An overview on how to deal with years of mental abuse.
Overcoming abuse as a child can be extremely difficult especially when those who caused the pain will not own up to it and refuse to discuss it. Abuse can come in many forms and psychological abuse can be just as hurtful or more so when compared to physical abuse.
I was an unfortunate victim of psychological pain and abuse as a child whom continued well into my teen years and into my twenties and thirties. In a sense the abuse still exists today however, when you are able to leave home and remove yourself from the situation it does help you to move on with your life. Moving on is not the same as resolving the issue. An issue regarding abuse can never be resolved unless the abusers acknowledge what they have done.
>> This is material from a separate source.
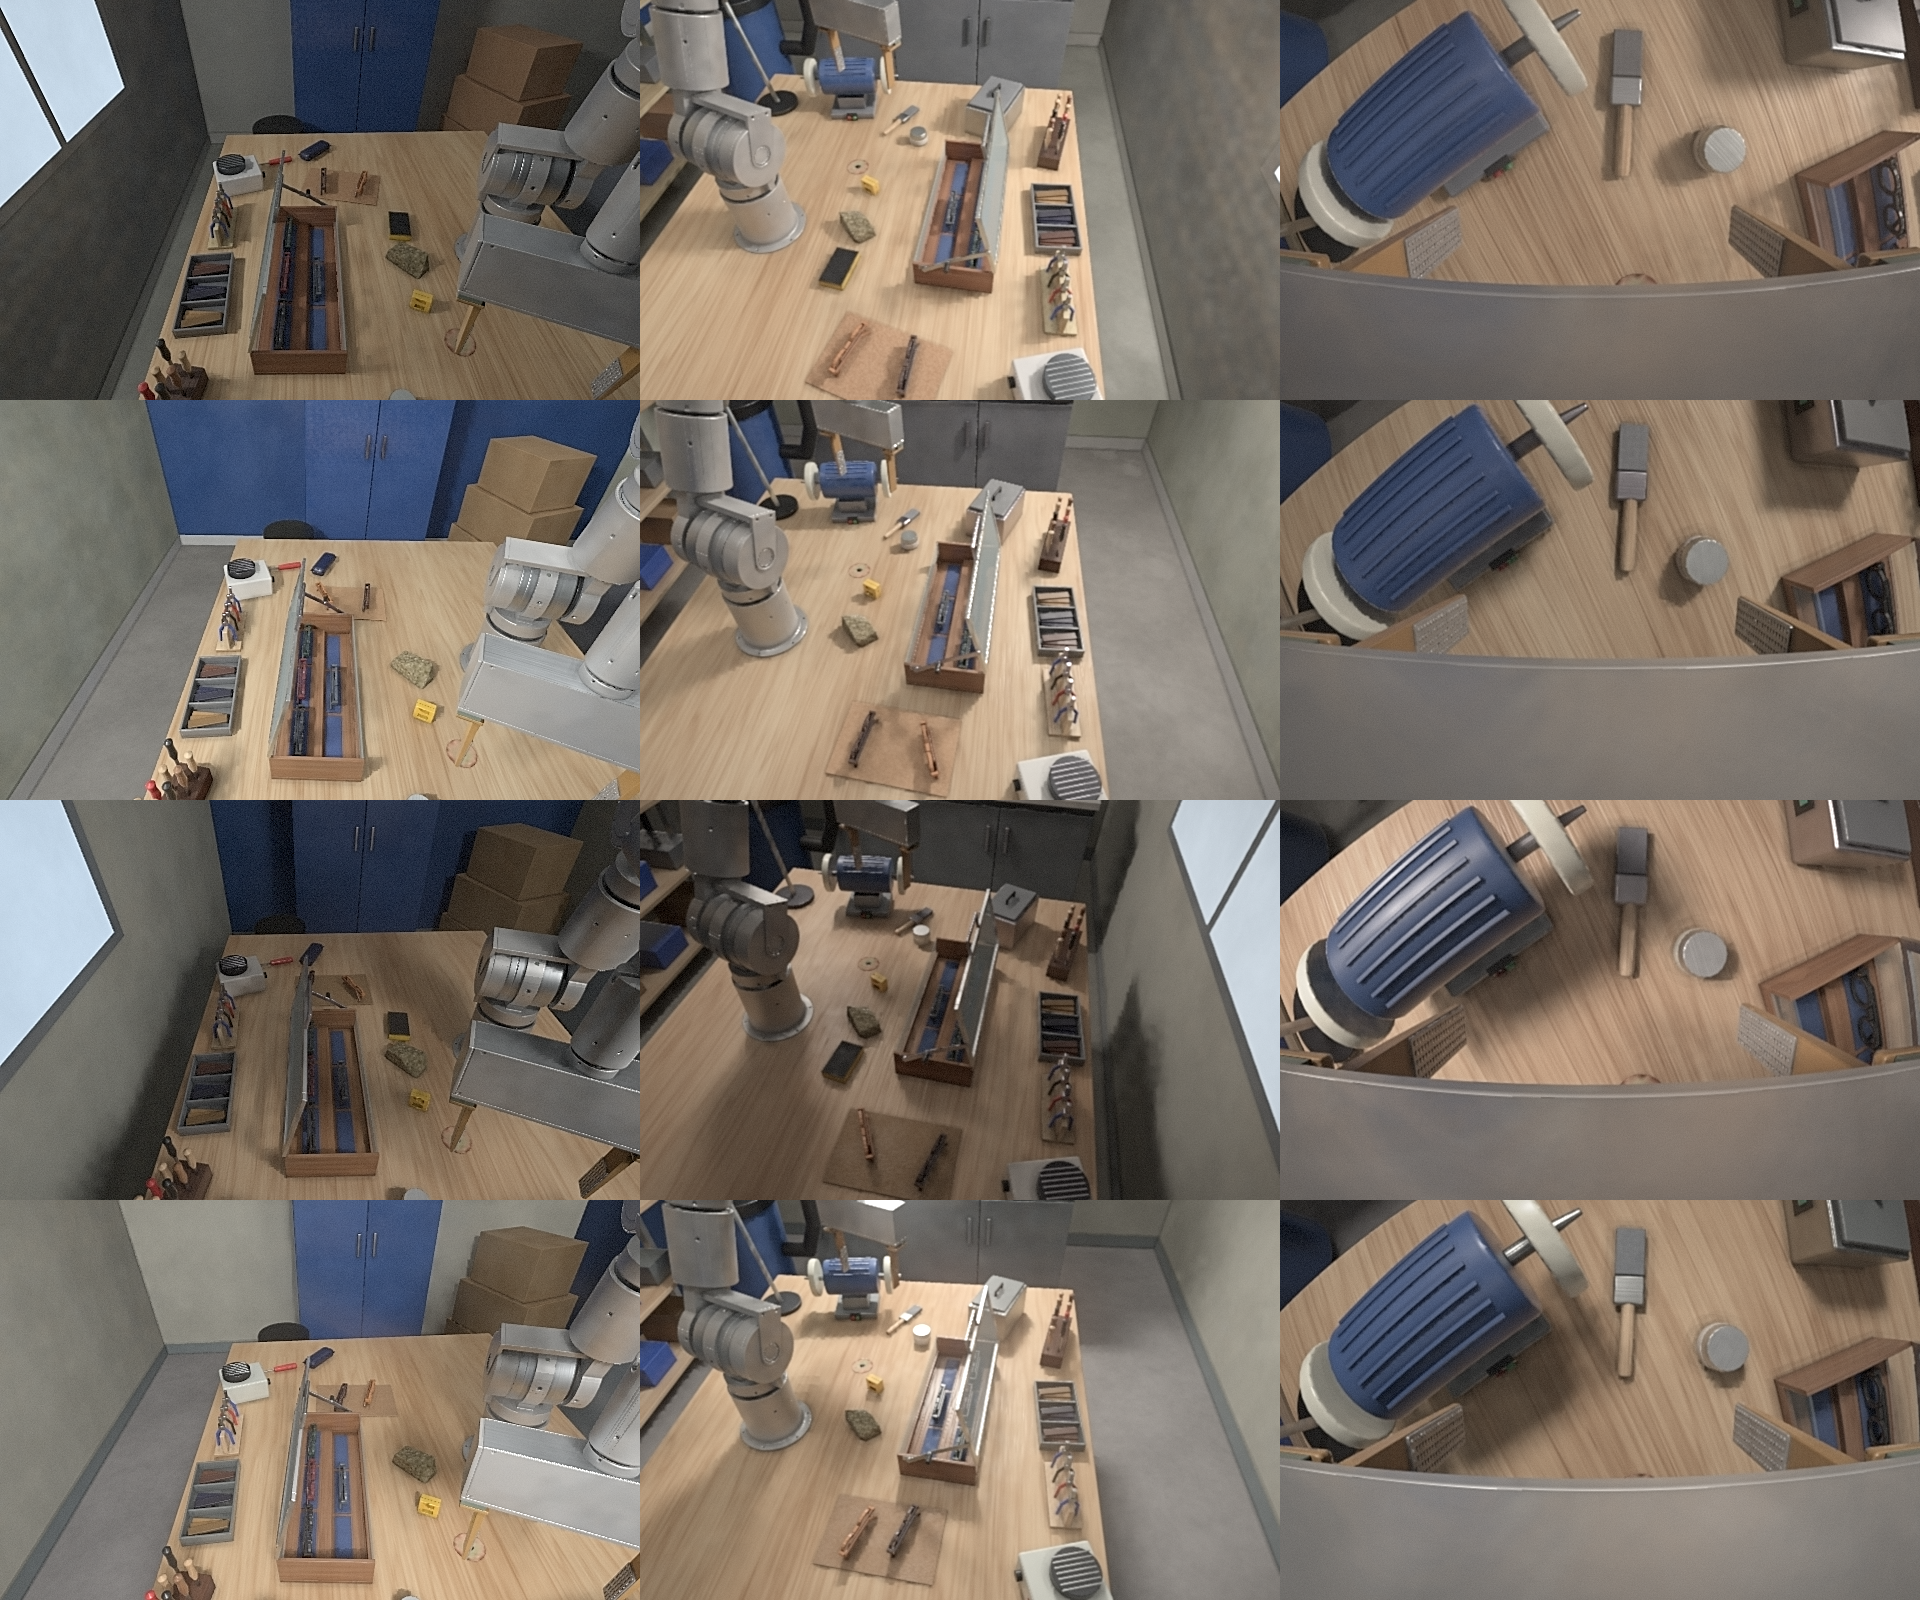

My situation was that of an abusive alcoholic father and a mentally unbalanced mother. From about age four, I remember vicious fights between both parents as well as name-calling and other horrible things. In addition, my mother would take out her angry feelings on the children in the form of name-calling and threats.
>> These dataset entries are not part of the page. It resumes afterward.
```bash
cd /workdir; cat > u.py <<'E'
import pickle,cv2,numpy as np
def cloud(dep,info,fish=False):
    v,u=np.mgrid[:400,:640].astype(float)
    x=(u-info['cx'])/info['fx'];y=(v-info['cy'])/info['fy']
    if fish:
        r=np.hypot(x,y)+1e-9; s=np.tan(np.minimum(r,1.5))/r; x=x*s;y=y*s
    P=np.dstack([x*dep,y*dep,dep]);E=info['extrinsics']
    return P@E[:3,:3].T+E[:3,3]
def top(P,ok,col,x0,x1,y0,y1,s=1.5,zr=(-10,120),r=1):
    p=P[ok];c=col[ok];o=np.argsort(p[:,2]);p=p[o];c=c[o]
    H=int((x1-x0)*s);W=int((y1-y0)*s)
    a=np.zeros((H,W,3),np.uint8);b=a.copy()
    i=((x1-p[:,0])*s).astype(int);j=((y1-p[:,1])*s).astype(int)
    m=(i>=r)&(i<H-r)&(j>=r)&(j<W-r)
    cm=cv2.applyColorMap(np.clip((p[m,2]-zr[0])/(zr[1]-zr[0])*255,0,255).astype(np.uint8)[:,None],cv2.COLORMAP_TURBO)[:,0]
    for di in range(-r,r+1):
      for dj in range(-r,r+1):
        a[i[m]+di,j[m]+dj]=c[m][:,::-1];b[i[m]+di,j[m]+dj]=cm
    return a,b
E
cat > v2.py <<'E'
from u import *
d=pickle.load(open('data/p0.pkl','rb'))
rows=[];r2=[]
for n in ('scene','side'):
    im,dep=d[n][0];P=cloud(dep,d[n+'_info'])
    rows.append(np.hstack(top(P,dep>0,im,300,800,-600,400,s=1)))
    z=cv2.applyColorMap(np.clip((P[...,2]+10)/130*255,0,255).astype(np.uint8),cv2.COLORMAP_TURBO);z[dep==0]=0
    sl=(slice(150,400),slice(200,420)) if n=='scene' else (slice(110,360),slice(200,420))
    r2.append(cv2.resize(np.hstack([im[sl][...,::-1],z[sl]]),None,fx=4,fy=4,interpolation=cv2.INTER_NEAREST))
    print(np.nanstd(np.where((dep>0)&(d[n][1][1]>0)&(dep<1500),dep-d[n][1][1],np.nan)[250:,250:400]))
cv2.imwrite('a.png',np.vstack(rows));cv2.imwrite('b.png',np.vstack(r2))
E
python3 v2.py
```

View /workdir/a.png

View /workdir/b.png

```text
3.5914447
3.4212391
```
My father was not marriage material or husband material for that matter. My mother knew this from day one but she allowed her own lustful, selfish desires take prescience and the result was “Hell” for all involved.
My father was either drunk or high on pot; my mother was somewhat obsessive and tried to force my father to be a father and husband. You can never force a person to do anything that they don’t want to do. In addition, you can’t mold a person into being what you want them to be, it is impossible.
My father spent his time wining and dining women and drinking his money away. My mother spent her time working and trying to raise a family by herself. Even though my mother was basically alone when it came to raising the children it did not give her the right to abuse them.
I remember as a 10-year-old child sitting in a room with my father while he rolled and smoked a joint right in front of me, what a slime ball. I used to think to myself “what did I ever do to deserve this”. The fact is I did nothing to deserve this abuse; I had the misfortune of ending up with the wrong parents.
I found my childhood years very difficult. Even as a teen and adult I had so many hang-ups, which made it harder for me to function in various aspects of my life that should have easier.
Finally, well into my late twenties, early thirties, I began to put the hellish nightmares behind me and move forward. One thing that this horrible experience taught me is “how to not raise or mistreat my own children”.
To this day, both of my parents are still living however; they refuse to discuss any of what happened in the past. They will go to their grave without ever coming to the realization of what they have done, the damage and hurt they caused others and me. The one sensible thing that my parents did is they finally got a “long overdue” divorce.